Nia Williams

Personal information
- Full name: Nia Jensen
- Birth name: Nia Williams
- Date of birth: September 19, 1990 (age 35)
- Place of birth: Roeland Park, Kansas, U.S.
- Height: 5 ft 4 in (1.63 m)
- Position: Defender

College career
- Years: Team / Apps / (Gls)
- 2009–2012: Missouri State Lady Bears

Senior career*
- Years: Team / Apps / (Gls)
- 2013–2014: FC Kansas City / 9 / (0)

= Nia Williams =

American soccer player (born 1990)

Nia Jensen (born September 19, 1990) is an American retired soccer player who played as a defender for FC Kansas City in the National Women's Soccer League.

==Early life==
Born in Roeland Park, Kansas to Huw Williams and Nina Leek, Williams attended and played for St. James Academy in Lenexa, Kansas. In 2009, she was named Shawnee Dispatch Female Athlete of the Year for after starting as a defender all four years for St. James. A three-time all-state and two-time all-metro selection, Williams also earned all-conference and all-state academic honors in 2009 and all-county honors in 2008. She helped lead her squad to the state championship during her final two seasons at the school. In 2006, Williams was an all-conference honoree as a sophomore and earned her first of three consecutive team MVP awards as a freshman. In 2008, she was named conference defensive player of the year.

===Missouri State University===
Williams attended Missouri State University where she majored in elementary education. As a defender for the Missouri State Bears, Williams started every match on defense during her freshman season. She recorded one point with an assist and tallied three shots, two of which were on goal. Williams was named to the Missouri Valley Conference (MVC) All-Freshman squad and received All-MVC honorable mention honors. During her sophomore season in 2010, she led the squad with six assists. She was named MVC Defensive Player of the Week on September 7. Williams earned All-MVC second team honors and, after registering an assist in the MVC Championship match, was named to the MVC All-Tournament team. She was also named MVC Scholar-Athlete honorable mention. As a junior, Williams registered a team-high of five assists and was named an All-MVC second team selection. She also helped lead the defense to a 1.11 goals against average and eight shutouts.
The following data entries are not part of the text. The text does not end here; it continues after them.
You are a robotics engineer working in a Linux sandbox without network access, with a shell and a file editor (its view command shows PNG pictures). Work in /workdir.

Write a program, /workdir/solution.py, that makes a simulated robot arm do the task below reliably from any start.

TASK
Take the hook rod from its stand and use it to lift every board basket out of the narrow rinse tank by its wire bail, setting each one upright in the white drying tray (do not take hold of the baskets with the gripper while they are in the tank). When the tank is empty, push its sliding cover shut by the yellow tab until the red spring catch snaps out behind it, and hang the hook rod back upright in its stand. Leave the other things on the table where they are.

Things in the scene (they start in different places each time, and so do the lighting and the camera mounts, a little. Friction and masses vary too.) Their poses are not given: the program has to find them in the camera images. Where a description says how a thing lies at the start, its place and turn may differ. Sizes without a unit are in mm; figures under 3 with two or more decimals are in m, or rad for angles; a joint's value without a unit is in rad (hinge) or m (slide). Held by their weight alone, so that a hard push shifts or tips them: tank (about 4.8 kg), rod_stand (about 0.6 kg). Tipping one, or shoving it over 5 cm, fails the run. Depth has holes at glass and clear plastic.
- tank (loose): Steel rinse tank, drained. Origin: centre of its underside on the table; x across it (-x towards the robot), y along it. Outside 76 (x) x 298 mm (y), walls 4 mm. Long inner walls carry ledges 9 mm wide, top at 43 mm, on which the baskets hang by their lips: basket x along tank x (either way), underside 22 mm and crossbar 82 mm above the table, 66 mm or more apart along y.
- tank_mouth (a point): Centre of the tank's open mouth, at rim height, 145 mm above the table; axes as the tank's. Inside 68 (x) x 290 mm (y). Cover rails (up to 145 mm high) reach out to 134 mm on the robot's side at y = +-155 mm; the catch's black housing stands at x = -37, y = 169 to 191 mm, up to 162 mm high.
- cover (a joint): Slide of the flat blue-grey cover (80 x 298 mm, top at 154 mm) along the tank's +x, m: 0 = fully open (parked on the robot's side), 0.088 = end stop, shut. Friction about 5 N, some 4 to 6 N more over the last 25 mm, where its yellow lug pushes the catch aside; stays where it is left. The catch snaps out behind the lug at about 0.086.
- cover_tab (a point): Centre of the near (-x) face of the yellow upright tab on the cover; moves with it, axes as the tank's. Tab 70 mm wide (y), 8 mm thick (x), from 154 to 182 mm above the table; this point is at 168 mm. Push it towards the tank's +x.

During the span of her collegiate career, Williams started all 69 matches that she appeared in and was a three-time MVC Defensive Player of the Week honoree. A defensive leader, Williams was a major part of the Bears' defense that allowed just two home goals in nine matches during her final season.

==Club career==
Williams was selected during the fourth round (27th overall) of the 2013 NWSL College Draft, going to FC Kansas City. She made her debut for the Blues during a match against the Boston Breakers on May 18, 2013, in which the squad won 2–0, continuing their undefeated streak at home.

==Personal life==
Her father, Huw Williams, played professionally for the Blackburn Rovers in the U.K. and was an assistant coach for FC Kansas City. He later went on to be its general manager and the head coach of the new Kansas City Current club before being fired in 2021.